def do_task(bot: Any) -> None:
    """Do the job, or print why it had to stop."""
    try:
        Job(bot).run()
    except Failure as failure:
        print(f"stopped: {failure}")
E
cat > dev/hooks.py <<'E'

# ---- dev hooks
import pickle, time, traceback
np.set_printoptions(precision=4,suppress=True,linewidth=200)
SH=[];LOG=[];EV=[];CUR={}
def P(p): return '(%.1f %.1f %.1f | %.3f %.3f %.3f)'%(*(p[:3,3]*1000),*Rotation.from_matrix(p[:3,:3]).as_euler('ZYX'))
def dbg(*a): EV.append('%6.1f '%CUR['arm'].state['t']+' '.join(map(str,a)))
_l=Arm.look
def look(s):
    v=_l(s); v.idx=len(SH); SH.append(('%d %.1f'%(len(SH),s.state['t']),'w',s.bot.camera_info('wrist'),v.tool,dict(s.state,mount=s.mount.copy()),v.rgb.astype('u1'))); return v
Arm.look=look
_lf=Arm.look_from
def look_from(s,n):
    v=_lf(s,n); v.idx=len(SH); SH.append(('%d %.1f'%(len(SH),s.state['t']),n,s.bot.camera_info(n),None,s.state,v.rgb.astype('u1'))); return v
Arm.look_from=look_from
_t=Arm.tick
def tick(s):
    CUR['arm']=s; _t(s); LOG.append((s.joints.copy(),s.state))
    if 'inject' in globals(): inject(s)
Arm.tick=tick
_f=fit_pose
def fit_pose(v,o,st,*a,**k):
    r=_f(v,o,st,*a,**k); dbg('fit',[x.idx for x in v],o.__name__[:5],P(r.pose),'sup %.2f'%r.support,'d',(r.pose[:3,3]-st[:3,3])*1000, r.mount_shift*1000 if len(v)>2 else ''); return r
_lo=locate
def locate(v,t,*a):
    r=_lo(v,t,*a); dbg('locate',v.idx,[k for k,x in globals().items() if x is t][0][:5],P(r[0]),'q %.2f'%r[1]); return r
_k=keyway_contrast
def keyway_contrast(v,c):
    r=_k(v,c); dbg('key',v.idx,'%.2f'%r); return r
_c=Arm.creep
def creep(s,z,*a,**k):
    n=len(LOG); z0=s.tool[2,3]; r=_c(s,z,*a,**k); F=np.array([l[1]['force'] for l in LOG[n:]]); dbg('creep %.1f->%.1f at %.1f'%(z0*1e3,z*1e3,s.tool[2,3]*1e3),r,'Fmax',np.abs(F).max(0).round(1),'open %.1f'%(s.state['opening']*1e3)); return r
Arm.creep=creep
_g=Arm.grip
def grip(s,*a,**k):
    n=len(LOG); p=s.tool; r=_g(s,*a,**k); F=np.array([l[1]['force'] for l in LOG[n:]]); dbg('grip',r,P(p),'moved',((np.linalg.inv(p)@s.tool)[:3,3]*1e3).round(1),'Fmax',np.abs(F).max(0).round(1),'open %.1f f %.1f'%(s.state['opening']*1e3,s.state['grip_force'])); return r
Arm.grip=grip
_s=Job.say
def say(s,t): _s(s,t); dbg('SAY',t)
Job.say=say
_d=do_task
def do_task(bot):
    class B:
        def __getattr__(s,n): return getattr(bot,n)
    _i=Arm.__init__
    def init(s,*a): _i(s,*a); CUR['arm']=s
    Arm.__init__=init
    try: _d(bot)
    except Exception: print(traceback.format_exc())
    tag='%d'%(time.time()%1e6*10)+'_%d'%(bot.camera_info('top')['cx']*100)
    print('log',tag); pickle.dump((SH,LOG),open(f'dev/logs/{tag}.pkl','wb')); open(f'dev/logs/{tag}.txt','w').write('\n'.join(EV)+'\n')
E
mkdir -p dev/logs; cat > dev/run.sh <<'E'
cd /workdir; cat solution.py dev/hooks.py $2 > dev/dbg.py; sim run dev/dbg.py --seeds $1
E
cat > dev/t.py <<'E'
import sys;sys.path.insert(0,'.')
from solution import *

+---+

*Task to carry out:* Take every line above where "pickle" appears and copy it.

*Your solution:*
import pickle, time, traceback
    print('log',tag); pickle.dump((SH,LOG),open(f'dev/logs/{tag}.pkl','wb')); open(f'dev/logs/{tag}.txt','w').write('\n'.join(EV)+'\n')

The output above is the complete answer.